Multiple difficulty levels allow players to customize the experience based on their expertise, which is something I felt was a nice touch. Reminiscent of Flash games, the graphics are cartoony and visually pleasing, though not quite as polished as some other titles. Not groundbreaking, but pleasant enough for an iPhone app,

SuperRope would have achieved a far higher rating from me were it not for various things. For one, there was substantial lag in the initial screens, something that may or may not be attributed to the fact that I own an older iPhone model. This problem, nonetheless, is somewhat consequential.

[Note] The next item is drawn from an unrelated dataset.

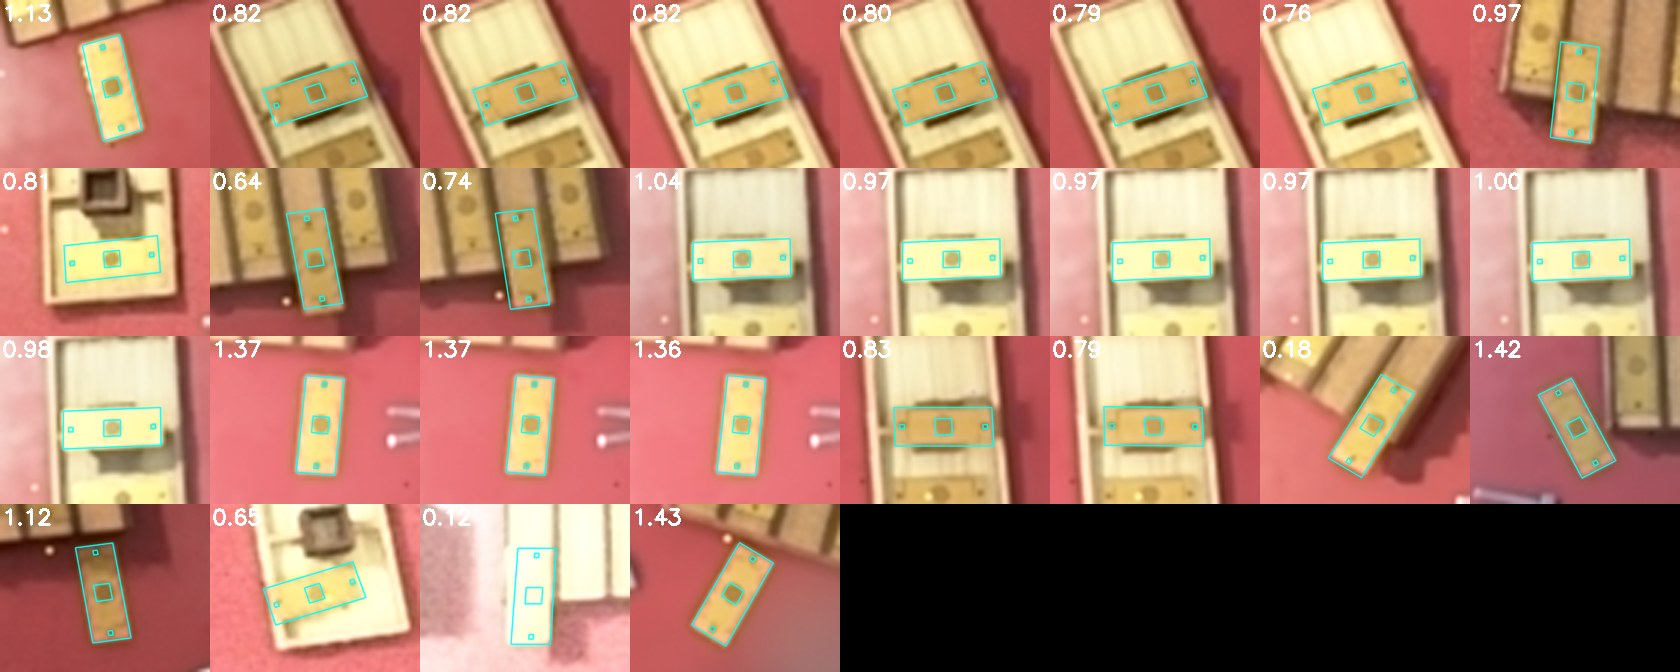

The biggest beef that I have with SuperRope is the fact that the store is expensive. 1000 stars for, well, pretty much everything is close to the edge of highway robbery. I understand that developers require money to finance their companies, but it feels a little bit too blatant. You can earn the stars in game, but to get to 1000 to unlock just your first item would take an incredible time commitment. I would have appreciated at least one or two more items granted for free or, perhaps, a better distribution of prices.

Nonetheless, the core concept behind SuperRope wasn’t too bad. Being a free game, we still recommend that people take a look at this time-waster.